His relief that she had taken a sympathetic tone floundered when she brought up his family. "I imagine they're upset, but I don't know if they're even alive."
"You haven't heard from them at all? Not in all this time?"
He shook his head. "You-Know-Who came so close to killing me. I wouldn't be too surprised if he found my parents. I don't want to think about what he would do if he did."
From there they continued in much the same vein, Rita questioning him about his family, his thoughts about history, his brush with Voldemort, and Draco fed her more and more answers that he had already rehearsed in the months before with Harry. He twisted a few half-truths and dressed up pretty lies about how dark wizards just wanted to be left alone, that night rides were an overblown exaggeration for storybooks. He left out pureblood supremacy and the contaminating influence of mudbloods and insisted that dark wizards practiced a different kind of magic, that's all.
They spoke until the lunch bell rang, startling them both. Rita had a stack of notes under her pen with wet ink staining both sides of every page. She smiled and put her quill and notes back in her bag, closing it with a loud click. Draco couldn't help staring at it. An immense store of power lay within, and he was trusting it to a viper of a woman.
"A shame we have to stop so soon," she said, standing. "Next time I really must insist on my quick quotes quill, it leaves me much more time to focus on the story itself. Now, if you'll just sit still for a photo--"
The camera flash went off before he could move. He hoped he looked good and wished he'd done more than run his hands through his hair that morning.
"Thank you so much for your time, Mister Malfoy," she said. "It might take me a little longer to put this article together, but I'm sure it'll be in the paper by tomorrow morning if it isn't a special edition in itself."
Once she'd left, he sighed and slumped in his seat. His back felt stiff, his shoulders ached, his mouth felt like cotton. Groaning, he lay his head on his arms and closed his eyes. At least that was finished, but he couldn't help but go over the entire interview in his memory, agonizing over what he'd said and what he hadn't said.
"Hey, Draco. You all right?"
He smiled despite himself. Harry's voice made some of the anxiety go away. "Yeah, I'm fine. Just finished the interview, that's all."
"How'd it go?"
"Better than I'd expected," he said. "Still wanted to throw up through most of it, but I don't think I've made anything worse."

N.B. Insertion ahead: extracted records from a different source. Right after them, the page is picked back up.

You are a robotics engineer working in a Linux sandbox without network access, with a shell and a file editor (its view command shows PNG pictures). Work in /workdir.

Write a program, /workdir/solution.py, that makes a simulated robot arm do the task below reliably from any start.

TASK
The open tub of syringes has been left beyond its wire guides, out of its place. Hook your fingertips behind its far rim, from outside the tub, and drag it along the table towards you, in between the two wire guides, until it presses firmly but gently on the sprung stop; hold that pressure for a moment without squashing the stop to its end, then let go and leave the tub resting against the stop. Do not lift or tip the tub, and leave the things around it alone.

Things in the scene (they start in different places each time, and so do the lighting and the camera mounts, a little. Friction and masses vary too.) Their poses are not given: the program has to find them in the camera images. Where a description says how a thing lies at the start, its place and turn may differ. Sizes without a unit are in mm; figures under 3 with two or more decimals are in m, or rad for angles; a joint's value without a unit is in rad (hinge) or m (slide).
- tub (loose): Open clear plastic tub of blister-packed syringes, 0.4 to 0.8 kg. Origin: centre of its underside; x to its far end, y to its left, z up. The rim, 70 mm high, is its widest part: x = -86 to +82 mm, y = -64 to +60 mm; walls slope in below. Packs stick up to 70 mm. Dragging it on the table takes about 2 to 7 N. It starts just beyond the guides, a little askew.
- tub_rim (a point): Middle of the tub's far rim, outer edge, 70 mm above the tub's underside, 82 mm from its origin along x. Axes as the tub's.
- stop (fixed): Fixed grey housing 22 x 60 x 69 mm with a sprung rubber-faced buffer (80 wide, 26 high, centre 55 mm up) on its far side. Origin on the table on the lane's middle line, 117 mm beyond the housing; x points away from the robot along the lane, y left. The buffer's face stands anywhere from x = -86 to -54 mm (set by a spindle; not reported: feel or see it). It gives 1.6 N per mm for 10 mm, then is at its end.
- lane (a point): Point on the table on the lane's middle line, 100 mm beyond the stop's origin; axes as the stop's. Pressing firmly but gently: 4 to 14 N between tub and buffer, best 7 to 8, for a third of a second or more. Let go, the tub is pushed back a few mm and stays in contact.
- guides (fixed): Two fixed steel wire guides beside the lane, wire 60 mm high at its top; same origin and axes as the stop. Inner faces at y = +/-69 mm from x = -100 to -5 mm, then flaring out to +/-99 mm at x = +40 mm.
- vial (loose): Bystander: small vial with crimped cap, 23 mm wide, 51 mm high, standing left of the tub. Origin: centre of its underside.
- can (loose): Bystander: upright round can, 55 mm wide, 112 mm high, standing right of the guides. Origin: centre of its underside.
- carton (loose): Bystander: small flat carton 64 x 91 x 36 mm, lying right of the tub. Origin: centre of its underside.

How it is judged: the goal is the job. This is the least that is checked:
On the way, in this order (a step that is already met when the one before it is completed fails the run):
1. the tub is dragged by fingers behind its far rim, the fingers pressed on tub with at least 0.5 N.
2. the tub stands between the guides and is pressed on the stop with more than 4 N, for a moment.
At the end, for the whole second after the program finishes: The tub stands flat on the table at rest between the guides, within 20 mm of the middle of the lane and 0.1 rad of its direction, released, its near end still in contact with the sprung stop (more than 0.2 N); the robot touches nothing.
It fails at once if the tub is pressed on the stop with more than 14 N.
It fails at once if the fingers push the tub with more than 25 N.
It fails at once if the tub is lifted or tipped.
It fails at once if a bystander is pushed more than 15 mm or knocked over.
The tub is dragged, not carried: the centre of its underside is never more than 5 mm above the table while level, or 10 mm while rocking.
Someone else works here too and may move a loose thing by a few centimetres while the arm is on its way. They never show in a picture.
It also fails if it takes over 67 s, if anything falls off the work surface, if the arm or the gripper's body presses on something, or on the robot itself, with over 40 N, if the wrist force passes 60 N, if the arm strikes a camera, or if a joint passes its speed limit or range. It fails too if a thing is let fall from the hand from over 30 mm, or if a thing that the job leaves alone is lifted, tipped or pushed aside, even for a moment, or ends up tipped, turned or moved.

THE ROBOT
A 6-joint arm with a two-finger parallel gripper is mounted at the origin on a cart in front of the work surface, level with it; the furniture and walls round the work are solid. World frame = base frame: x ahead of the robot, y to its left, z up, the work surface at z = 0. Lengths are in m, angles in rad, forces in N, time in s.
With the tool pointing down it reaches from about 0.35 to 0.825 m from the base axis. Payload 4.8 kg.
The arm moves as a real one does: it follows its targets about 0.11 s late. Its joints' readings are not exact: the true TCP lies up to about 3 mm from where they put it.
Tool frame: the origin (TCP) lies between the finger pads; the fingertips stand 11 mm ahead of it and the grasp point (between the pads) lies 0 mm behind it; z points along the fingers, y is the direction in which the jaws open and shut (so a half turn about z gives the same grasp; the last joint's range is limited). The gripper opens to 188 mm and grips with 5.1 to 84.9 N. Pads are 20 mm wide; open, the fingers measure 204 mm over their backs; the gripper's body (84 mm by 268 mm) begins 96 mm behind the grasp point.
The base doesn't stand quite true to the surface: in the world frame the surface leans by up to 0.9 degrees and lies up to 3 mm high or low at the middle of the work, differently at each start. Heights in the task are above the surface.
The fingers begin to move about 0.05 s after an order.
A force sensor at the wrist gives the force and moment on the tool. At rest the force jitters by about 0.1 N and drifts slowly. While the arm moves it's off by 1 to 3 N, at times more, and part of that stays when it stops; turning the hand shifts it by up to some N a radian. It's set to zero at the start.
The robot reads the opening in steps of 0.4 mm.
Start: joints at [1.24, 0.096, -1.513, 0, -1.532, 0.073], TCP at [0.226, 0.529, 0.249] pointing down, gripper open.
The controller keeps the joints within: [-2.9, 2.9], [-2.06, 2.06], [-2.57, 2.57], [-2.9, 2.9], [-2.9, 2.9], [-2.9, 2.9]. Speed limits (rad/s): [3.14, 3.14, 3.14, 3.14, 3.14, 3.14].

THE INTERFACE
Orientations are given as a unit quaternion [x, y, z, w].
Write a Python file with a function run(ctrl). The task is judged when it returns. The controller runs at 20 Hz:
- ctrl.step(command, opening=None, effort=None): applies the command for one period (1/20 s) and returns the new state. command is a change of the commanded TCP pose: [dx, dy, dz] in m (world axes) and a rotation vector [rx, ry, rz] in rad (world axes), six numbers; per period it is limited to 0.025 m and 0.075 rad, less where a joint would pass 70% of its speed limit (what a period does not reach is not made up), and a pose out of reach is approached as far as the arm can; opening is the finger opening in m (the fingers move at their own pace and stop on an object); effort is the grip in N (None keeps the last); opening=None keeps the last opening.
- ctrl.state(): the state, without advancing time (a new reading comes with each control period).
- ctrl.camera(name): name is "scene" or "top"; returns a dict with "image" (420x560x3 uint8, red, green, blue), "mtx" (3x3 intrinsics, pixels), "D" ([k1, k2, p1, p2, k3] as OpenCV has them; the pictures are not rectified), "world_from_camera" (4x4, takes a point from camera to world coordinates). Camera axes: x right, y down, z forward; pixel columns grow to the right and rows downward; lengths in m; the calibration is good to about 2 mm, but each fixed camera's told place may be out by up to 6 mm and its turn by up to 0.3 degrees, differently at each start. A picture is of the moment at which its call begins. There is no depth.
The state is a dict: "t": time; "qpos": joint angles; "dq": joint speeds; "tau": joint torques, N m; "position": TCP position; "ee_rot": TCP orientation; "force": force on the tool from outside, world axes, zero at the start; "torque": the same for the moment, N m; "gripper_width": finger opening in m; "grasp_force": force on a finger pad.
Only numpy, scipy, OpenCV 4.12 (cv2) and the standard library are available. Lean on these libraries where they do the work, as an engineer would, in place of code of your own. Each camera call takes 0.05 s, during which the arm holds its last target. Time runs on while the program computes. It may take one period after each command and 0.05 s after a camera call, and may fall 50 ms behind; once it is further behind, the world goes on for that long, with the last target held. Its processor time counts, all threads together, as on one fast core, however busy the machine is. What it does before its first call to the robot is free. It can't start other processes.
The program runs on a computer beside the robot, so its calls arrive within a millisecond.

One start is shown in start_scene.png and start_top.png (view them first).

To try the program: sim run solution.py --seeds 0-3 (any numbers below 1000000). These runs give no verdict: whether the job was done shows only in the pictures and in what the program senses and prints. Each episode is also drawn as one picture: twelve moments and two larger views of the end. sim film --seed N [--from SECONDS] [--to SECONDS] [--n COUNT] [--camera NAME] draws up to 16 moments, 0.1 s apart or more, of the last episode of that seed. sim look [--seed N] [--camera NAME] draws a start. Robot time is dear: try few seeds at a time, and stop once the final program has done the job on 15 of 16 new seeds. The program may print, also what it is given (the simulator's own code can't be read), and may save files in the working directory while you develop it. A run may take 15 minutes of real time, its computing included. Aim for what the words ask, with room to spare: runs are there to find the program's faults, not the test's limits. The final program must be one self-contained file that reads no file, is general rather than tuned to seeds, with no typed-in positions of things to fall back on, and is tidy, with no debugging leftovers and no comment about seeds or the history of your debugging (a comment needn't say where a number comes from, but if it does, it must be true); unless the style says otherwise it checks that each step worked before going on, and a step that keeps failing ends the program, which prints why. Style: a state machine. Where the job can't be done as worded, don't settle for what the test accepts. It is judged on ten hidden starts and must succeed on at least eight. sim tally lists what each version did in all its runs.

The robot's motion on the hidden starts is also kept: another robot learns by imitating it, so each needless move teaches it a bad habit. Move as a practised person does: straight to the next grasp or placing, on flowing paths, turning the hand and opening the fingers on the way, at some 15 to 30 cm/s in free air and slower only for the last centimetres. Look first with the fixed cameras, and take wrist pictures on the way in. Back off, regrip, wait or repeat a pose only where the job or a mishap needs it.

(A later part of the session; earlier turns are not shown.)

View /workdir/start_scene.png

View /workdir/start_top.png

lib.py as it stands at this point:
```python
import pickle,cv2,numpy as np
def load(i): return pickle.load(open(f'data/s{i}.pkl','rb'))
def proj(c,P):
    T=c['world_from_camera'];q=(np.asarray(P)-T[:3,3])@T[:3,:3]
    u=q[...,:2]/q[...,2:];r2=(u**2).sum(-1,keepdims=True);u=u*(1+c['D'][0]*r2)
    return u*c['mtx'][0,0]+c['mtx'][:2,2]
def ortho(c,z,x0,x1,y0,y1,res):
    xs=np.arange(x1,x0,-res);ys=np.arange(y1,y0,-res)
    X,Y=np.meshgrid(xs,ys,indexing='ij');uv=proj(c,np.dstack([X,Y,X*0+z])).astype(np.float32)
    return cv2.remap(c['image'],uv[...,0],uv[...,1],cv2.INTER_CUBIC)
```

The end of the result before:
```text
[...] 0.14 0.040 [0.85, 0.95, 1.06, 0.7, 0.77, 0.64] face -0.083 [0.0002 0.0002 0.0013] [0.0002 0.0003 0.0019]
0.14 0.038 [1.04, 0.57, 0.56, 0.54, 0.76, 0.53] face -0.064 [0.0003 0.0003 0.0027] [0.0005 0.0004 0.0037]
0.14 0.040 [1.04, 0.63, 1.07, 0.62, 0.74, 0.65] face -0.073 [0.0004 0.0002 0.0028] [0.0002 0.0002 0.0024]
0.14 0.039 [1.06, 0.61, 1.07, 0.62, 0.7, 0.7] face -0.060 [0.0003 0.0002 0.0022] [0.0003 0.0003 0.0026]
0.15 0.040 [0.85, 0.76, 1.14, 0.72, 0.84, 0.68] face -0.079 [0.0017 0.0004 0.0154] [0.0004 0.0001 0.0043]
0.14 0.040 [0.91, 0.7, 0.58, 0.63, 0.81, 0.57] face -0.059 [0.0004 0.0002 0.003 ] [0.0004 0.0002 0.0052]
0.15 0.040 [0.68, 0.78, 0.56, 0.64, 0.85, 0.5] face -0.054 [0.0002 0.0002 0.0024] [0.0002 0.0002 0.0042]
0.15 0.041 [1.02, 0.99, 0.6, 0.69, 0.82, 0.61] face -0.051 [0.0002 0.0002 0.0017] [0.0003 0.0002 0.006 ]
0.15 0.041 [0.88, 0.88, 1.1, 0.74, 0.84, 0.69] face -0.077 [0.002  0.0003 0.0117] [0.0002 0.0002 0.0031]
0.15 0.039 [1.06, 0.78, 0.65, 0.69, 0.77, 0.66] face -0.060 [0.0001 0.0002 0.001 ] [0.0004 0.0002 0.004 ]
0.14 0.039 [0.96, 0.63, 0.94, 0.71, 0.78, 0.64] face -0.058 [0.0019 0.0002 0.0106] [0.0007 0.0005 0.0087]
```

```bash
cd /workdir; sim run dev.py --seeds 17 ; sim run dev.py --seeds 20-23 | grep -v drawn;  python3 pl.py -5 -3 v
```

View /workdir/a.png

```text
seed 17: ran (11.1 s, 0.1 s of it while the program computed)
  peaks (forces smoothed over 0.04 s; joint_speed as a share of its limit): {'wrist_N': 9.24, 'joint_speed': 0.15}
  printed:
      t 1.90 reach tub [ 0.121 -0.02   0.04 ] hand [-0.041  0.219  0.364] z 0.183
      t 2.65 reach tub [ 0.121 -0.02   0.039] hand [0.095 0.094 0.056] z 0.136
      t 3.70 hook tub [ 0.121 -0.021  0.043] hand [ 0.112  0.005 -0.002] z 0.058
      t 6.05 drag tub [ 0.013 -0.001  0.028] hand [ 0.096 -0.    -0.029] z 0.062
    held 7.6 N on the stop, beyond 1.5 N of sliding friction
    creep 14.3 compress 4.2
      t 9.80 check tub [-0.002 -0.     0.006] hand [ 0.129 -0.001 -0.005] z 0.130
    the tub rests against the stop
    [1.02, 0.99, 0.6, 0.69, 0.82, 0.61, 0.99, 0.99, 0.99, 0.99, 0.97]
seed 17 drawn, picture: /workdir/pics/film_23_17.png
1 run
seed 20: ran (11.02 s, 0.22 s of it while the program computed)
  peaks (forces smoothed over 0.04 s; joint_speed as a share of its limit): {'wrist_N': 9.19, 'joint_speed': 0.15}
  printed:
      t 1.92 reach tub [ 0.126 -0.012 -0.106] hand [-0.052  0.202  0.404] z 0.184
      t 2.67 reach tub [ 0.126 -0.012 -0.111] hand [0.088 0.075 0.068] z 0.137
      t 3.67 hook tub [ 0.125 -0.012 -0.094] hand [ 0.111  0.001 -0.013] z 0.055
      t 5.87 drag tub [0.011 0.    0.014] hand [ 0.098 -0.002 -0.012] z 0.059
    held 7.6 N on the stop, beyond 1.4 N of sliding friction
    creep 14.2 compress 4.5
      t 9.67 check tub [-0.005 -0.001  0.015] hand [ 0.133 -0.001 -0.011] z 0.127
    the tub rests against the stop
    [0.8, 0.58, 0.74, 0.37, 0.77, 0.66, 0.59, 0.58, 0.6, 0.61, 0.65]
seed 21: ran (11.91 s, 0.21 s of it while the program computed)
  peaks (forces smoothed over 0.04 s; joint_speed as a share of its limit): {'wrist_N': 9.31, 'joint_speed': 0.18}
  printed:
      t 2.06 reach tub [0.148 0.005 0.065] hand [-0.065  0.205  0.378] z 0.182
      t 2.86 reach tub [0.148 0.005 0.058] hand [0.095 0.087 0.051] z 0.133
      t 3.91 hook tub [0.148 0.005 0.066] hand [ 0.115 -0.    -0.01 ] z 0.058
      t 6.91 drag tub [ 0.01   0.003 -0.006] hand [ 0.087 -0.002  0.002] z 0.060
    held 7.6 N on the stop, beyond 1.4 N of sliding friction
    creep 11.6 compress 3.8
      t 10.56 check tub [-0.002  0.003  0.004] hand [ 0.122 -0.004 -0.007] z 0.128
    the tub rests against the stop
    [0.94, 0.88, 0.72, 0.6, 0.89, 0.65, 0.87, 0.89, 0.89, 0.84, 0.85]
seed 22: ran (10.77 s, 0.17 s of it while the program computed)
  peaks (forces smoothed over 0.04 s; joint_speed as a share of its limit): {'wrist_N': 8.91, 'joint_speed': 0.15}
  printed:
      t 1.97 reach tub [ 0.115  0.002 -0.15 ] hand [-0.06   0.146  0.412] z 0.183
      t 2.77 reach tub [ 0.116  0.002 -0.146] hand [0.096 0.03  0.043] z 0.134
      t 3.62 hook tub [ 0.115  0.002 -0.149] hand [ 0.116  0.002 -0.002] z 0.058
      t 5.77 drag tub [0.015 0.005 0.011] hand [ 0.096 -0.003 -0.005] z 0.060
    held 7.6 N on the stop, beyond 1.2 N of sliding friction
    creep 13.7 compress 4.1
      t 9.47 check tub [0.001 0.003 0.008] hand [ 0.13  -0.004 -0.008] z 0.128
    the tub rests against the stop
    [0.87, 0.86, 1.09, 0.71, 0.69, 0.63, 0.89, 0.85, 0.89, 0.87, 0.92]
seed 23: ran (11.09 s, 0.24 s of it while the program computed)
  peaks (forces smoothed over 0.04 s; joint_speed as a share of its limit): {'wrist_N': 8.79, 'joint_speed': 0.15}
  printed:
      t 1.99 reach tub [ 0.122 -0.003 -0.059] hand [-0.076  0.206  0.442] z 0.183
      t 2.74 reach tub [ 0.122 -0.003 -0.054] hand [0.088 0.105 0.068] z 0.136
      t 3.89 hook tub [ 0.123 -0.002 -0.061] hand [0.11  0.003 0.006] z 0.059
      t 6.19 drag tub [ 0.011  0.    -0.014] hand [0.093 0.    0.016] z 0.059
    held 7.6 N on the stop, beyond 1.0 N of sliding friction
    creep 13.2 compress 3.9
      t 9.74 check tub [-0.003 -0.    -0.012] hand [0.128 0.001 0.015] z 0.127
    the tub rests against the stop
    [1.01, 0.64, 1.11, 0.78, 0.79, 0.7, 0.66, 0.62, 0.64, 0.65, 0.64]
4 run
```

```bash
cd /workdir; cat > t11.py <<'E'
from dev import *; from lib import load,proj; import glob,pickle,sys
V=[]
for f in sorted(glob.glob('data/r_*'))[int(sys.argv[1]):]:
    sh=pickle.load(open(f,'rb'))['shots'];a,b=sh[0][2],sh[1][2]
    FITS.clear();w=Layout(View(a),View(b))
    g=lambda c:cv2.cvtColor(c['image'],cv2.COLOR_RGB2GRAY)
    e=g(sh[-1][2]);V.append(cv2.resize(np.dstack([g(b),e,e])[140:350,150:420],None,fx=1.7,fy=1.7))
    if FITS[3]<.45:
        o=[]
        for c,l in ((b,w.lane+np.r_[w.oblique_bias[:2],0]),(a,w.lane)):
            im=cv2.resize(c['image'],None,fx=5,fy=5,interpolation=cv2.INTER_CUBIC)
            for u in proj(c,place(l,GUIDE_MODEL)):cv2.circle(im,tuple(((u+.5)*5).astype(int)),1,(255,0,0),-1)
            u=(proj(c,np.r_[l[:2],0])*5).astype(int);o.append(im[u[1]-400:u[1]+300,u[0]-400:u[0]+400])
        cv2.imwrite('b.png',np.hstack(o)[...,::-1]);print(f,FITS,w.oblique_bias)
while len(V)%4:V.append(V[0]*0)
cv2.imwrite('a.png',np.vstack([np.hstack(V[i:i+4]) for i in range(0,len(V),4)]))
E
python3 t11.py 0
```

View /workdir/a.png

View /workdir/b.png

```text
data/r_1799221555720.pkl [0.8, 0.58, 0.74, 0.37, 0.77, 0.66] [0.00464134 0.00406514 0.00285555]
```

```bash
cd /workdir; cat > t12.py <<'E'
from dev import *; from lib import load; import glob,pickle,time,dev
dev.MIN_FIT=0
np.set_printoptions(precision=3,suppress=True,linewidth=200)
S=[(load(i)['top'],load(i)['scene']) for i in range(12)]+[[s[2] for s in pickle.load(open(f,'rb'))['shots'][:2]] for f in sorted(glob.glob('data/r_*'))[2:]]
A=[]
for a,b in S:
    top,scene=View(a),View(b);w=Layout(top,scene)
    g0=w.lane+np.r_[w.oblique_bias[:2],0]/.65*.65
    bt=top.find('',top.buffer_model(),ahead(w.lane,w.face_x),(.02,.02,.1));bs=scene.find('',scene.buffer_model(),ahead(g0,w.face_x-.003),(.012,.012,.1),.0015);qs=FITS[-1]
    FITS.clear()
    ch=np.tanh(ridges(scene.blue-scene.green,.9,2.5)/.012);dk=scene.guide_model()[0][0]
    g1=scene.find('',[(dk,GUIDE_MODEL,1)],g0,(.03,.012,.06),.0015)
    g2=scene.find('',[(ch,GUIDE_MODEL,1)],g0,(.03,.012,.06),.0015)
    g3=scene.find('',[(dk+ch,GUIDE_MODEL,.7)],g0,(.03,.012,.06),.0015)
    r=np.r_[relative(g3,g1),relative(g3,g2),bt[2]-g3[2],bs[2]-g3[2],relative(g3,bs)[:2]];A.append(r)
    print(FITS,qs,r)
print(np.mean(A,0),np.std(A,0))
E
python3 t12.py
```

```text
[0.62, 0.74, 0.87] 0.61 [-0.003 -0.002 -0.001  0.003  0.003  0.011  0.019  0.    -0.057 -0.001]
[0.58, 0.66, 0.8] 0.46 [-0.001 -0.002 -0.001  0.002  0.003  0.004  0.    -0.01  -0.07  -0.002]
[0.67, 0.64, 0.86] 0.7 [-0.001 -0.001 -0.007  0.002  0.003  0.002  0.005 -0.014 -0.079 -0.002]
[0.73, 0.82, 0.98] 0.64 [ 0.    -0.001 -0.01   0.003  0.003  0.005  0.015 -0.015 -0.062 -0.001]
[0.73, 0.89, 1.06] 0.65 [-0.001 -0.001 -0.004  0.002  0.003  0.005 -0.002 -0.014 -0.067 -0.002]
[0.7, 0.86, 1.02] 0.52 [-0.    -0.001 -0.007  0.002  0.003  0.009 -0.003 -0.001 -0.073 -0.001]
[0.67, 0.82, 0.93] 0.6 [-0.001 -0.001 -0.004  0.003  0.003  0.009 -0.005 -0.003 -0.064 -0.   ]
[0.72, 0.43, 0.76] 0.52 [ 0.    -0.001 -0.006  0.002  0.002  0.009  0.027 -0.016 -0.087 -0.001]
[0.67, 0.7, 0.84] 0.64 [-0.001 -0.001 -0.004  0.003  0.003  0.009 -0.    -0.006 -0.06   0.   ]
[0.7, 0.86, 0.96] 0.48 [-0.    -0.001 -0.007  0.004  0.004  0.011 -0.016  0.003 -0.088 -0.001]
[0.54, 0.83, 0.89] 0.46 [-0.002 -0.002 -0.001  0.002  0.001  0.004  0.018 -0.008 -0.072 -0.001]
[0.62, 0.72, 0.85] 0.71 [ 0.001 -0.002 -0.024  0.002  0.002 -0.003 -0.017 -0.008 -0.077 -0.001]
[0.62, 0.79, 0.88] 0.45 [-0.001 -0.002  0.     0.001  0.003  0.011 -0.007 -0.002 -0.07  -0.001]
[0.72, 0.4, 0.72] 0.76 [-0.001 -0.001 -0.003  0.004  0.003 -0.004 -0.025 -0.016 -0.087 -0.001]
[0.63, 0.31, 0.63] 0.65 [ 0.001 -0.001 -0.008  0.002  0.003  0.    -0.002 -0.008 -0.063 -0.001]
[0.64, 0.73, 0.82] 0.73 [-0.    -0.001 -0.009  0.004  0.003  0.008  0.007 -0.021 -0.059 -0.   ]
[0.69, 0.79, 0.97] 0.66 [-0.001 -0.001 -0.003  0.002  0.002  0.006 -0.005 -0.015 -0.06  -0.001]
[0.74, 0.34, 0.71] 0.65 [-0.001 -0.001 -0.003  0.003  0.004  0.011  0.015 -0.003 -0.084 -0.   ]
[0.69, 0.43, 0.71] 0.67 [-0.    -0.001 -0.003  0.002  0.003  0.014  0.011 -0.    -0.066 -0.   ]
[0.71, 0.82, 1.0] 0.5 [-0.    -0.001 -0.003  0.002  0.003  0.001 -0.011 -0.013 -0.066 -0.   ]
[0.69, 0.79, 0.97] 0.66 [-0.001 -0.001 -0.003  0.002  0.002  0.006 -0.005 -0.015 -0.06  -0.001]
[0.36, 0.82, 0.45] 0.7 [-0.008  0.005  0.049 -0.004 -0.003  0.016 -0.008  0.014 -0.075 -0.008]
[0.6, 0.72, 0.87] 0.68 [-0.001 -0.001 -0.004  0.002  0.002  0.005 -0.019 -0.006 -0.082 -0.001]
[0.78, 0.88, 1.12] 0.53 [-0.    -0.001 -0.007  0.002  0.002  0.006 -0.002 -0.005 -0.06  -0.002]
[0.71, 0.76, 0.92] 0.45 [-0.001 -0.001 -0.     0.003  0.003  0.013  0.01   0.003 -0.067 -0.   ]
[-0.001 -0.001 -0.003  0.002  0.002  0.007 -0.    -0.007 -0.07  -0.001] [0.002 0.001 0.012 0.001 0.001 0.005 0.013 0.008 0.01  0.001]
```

"Still wish I could've been here with you," Harry said as he sat down beside him. "You look awful."
"Don't say that," Draco moaned, burying his face in his arms. "They took my photo. Great, I'll probably look like a beggar tomorrow."
"You've never looked like a beggar a day in your life," Harry said. "But you're tired, it's obvious."
"I've had a whole week of doing nothing but sitting with you," Draco argued.
"That was hardly a vacation--"
"Hey!" Ron cried. "What's a Slytherin doing at our table?"
Sitting straight, Draco looked up in nigh horror as he discovered that he had indeed sat down at the Gryffindor table, now half full with more students trickling in. The younger children looked at him with wide eyes while the older students laughed at the shock on his face.
Hoping he wasn't as red as his face felt, Draco stood up and swayed slightly, grabbing the table's edge before he fell. Standing quickly, Harry caught and steadied him.
"Are you sure you're all right?" Harry asked, leaning forward trying to see his face. "If you need to see Pomfrey--"
"Just tired," Draco said with a shake of his head. "I'll grab a draught from Severus' office after lunch." When Harry didn't let him go, he smiled again and whispered, "if you hold me much longer, everyone's going to suspect something."
"Would you mind if they did?"
The question surprised him but on reflection he realized it shouldn't have. What could they say about Harry that they hadn't already said? A couple extra hateful epithets? Another nasty Prophet article? After what he'd lived through, what they'd both lived through, how could any of that matter? He didn't have to think about it long.
"Only if you mind."
Harry smiled softly. "You can sit here if you want. Ron can learn to live with it."
A squawk from behind him belied his words, but Draco laughed and shook his head.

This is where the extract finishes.